In the 1960s, the Jet brand was introduced in Germany by the American oil multinational Conoco. By the mid-1980s, shortly after Conoco's acquisition by the US chemical group DuPont, Jet filling stations already controlled around 5% of the German fuel market. This was largely driven by a niche strategy where Jet positioned itself as a brand offering quality fuel at competitive prices, effectively occupying the space between major brands and independent stations.

The Jet service station network in Ireland was acquired by Statoil in 1996. Maxol acquired 80 Jet/Statoil-branded stations as a condition of the acquisition.

Parent company Conoco merged with Phillips Petroleum in 2002 to form ConocoPhillips.

In 2006, ConocoPhillips sold its 377 stations in Belgium, the Czech Republic, Finland, Hungary, Poland and Slovakia to its Russian affiliate, Lukoil.

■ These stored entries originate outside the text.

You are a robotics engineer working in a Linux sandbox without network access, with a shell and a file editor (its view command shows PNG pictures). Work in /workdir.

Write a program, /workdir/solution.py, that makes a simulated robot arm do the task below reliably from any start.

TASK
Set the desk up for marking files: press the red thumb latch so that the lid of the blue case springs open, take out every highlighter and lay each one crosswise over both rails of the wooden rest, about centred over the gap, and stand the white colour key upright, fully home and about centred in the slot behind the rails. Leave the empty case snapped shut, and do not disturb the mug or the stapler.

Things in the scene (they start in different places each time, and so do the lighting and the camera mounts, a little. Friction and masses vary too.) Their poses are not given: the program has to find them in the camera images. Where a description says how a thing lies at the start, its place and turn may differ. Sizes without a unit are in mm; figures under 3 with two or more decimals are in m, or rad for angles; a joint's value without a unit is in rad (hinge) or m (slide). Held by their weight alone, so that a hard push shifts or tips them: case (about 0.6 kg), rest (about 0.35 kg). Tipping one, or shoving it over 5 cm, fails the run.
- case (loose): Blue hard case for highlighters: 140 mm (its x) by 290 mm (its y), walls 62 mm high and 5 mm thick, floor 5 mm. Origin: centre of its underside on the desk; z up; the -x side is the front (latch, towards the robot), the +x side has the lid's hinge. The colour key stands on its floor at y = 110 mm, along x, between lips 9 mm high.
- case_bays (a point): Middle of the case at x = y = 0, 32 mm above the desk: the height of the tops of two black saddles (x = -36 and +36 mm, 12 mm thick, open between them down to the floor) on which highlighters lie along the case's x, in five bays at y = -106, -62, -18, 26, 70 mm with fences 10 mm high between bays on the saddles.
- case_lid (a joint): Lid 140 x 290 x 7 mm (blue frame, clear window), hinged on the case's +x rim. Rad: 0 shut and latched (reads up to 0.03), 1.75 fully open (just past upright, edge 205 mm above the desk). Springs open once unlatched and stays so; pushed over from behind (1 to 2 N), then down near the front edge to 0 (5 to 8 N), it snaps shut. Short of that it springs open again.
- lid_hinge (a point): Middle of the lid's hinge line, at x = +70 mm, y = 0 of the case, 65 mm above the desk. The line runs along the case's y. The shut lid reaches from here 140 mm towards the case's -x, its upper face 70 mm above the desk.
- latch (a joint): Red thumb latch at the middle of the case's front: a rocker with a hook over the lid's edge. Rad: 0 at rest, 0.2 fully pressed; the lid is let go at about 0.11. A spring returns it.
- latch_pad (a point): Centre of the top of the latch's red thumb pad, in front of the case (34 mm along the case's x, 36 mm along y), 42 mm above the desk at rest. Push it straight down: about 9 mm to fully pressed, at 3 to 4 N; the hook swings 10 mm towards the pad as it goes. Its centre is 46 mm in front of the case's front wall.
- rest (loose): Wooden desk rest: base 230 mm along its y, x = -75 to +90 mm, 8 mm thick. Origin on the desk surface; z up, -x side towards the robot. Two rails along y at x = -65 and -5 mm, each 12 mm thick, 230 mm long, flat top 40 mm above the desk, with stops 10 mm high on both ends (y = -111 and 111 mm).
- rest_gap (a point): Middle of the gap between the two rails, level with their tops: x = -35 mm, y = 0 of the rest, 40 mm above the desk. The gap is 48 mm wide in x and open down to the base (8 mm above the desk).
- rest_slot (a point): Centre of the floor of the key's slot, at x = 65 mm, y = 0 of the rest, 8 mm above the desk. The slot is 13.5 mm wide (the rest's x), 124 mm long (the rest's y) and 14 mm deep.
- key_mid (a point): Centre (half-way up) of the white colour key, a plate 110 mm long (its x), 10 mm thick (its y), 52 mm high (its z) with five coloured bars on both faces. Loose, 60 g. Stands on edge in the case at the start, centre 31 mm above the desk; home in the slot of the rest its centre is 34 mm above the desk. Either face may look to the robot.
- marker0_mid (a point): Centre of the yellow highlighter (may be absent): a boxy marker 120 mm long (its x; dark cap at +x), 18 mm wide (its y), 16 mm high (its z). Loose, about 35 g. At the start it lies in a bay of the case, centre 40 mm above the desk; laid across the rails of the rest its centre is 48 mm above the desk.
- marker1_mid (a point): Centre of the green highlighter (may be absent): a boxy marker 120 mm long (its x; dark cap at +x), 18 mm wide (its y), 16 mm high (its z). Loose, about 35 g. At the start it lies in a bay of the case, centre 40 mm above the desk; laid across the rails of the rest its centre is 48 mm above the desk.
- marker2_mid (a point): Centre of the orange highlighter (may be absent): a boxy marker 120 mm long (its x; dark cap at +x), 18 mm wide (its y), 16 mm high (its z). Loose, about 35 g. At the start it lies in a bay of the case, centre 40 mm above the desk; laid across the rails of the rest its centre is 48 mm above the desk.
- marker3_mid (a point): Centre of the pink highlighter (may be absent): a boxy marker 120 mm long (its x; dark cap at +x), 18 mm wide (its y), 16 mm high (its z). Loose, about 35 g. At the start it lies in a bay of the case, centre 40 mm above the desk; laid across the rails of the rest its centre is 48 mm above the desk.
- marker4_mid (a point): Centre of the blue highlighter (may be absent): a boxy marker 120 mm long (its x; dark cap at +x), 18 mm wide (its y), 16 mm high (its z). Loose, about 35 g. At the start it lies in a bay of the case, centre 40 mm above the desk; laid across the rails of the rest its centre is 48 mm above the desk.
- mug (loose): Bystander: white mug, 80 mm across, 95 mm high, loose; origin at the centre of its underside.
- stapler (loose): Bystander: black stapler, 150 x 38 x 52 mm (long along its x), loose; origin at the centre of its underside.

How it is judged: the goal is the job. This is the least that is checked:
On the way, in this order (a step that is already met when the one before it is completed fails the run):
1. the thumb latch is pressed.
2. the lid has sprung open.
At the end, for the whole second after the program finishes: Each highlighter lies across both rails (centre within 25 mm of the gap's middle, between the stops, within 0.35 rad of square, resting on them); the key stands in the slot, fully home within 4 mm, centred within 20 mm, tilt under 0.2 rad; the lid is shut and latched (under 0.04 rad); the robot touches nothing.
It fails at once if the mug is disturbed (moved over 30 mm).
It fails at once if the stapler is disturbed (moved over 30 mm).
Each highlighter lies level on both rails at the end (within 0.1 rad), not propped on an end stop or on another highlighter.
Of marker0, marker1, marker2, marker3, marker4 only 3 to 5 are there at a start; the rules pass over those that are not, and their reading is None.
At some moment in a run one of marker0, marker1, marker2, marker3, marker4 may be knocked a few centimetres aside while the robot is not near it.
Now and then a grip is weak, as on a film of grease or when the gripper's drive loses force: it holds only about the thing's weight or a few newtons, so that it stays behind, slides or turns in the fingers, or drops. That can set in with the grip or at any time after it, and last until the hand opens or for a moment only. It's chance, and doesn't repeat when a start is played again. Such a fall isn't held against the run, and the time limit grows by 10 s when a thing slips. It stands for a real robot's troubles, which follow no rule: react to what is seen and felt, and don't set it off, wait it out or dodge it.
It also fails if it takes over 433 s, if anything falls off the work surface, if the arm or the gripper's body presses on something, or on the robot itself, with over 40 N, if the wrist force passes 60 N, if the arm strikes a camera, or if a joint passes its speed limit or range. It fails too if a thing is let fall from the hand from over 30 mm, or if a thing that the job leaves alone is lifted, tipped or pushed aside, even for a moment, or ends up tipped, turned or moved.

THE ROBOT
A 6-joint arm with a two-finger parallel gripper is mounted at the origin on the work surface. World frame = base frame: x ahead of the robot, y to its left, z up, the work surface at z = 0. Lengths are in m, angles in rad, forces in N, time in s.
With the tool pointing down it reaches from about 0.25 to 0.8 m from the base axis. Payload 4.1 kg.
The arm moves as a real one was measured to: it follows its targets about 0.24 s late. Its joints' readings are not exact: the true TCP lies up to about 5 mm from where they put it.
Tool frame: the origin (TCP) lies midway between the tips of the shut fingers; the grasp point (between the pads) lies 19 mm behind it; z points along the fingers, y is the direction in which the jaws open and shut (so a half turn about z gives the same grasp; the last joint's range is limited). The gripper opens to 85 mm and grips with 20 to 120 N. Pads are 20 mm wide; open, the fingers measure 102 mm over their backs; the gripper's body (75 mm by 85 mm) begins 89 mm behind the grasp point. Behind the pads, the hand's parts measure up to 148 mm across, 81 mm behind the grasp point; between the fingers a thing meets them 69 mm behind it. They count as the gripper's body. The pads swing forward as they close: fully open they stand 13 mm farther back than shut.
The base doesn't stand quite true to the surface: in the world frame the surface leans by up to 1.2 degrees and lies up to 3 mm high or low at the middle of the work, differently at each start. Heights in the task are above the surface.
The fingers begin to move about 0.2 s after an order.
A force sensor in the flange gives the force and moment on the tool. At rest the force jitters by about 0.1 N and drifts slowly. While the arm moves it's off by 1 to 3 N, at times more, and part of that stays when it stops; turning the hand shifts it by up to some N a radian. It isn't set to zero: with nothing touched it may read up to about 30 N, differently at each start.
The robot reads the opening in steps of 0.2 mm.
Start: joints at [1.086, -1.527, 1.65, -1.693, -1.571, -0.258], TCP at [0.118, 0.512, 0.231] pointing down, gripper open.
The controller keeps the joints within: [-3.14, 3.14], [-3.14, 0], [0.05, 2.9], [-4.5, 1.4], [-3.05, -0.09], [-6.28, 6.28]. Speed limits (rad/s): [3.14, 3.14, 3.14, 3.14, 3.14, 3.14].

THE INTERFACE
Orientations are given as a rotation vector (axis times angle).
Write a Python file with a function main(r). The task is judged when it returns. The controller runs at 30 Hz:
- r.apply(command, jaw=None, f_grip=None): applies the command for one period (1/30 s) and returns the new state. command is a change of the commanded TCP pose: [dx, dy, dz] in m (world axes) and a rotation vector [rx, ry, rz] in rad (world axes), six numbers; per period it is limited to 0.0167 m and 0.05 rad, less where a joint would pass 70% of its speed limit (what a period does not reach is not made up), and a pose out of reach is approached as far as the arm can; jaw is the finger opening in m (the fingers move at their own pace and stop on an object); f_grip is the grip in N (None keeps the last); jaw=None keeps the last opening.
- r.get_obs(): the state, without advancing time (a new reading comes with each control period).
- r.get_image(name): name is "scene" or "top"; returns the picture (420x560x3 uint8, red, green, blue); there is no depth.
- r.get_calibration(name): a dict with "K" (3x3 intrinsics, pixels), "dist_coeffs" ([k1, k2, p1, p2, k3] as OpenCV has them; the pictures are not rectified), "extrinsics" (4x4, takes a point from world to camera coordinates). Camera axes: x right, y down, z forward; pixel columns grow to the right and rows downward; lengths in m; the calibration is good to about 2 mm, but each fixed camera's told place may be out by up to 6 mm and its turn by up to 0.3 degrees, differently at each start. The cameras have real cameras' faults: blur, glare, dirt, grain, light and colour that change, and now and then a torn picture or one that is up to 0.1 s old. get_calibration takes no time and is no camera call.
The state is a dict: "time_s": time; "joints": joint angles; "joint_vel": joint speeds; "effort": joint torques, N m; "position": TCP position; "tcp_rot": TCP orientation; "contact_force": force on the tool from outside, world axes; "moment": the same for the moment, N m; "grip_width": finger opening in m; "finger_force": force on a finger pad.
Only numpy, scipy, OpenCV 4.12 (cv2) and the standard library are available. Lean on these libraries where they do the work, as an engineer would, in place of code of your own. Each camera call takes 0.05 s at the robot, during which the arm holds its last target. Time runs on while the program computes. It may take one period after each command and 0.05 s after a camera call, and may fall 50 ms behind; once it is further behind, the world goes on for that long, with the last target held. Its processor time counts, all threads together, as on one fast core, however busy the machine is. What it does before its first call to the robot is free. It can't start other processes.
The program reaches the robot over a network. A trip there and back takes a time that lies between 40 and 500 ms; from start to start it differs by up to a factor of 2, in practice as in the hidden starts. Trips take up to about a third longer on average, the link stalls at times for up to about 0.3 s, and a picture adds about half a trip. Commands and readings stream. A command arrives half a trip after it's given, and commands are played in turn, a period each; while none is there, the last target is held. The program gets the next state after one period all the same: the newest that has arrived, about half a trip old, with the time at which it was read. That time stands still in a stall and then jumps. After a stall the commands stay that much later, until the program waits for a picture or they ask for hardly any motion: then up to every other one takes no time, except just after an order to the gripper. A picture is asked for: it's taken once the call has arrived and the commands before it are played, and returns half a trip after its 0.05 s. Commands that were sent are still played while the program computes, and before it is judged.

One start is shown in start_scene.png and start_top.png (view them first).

In return, ConocoPhillips received a 20% stake in Lukoil, which was gradually sold again until 2012. The rebranding of the Jet gas stations to Lukoil took place by 2009.

In April 2007, ConocoPhillips announced the sale of its 147 Jet stations in Thailand to PTT for $275 million.

In September 2007, Statoil also acquired the stations in Denmark, Norway and Sweden; however, they continued to use the Jet brand name. In 2014 the stations in Denmark and Sweden were renamed Ingo. The brand has not been present in Norway since around 2010.

ConocoPhillips spun off downstream assets to form Phillips 66, which included the Jet service station brand.